Microfibril models with disordered surfaces have repeatedly been proposed on the basis of NMR data (Newman, 1992; Viëtor et al., 2002; Bergenstråhle et al., 2008), but it has been unclear how they should be reconciled with models derived from x-ray diffraction, which is more sensitive to chain-packing arrangements than to chain conformation or hydrogen bonding. The wide-angle neutron scattering (WANS) data (Fig. 3) showed that in domains accessible to deuteration, the chains were packed laterally in the same way and at almost the same mean spacings as in the crystalline regions, despite the differences in conformation and hydrogen bonding demonstrated by the spectroscopic experiments and despite considerable statistical variation in chain packing everywhere in the microfibril. Throughout each microfibril, the sheets of chains were stacked at wider mean spacing than in more crystalline celluloses. A further implication is that most of the chains accessible to deuteration were located at the microfibril surfaces rather than in “amorphous” microfibril segments occupying the whole width of the microfibril, because the chains within such segments would have to be loosely packed to permit water to enter.
From the 004 axial reflection, the deuteration-accessible chains appeared to be slightly more extended in the longitudinal direction than the inaccessible chains, perhaps due to twisting of the microfibrils. The longitudinal stagger was partially disrupted in the deuteration-accessible chains, adding to the difficulty of distinguishing between the Iα and Iβ forms.
A wide range of lateral chain spacings in the noncellulosic fraction, accessible to deuteration, may be deduced from the diffuse, nonoriented part of the neutron diffraction images. Water associated with the noncellulosic fraction scattered x-rays similarly to liquid water, suggesting a similar pair distribution function, but due to decreased thermal mobility, the magnitude of its contribution to the WAXS patterns was greater than expected for bulk liquid water.

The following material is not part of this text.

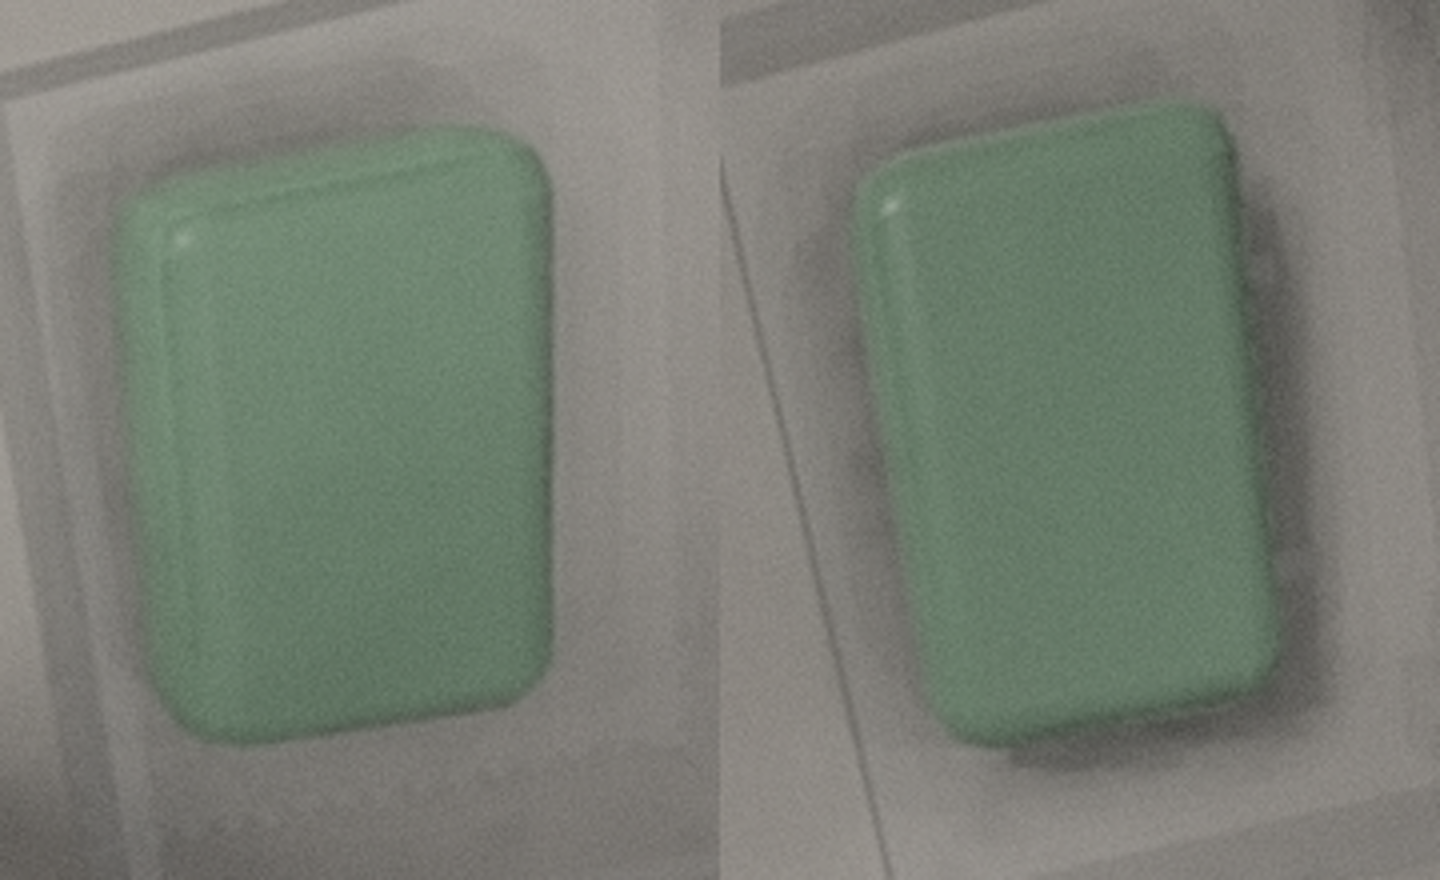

Microfibril Diameter and Shape
The SANS data imply a microfibril diameter approximately equal to the center-to-center distance of 2.9 to 3.0 nm in the dry state. Assuming a circular cross section and allowing for the relatively loose chain packing observed by wide-angle scattering, this nominal diameter would correspond to 21 to 22 chains. The microfibrils are not, of course, circular, and the actual number of chains depends on the cross-sectional shape. The WANS observations confirmed that surface chains were positioned on the same disordered lattice as the interior chains and should be included in calculations of Scherrer dimensions from WAXS.
The SANS center-to-center distance and the transverse Scherrer dimensions were similar to those observed for spruce cellulose (Fernandes et al., 2011). The [200] Scherrer dimension was larger than the mean of the [1-10] and [110] dimensions, consistent with the rectangular microfibril model (Matthews et al., 2006; Fernandes et al., 2011), which has the relatively hydrophobic [200] crystal faces exposed top and bottom (Fig. 6) instead of the diagonal [1-10] and [110] crystal faces exposed in algal celluloses (Baker et al., 1997). However, the support for the rectangular rather than the diamond model is less secure than for spruce, due to the difficulty of correcting for disorder using the very weak 400 reflection and due to the problems inherent in estimating the individual widths of the overlapping 1-10 and 110 reflections. Given the extensive disorder observed, it is not even certain that primary wall microfibrils have cross sections of constant shape.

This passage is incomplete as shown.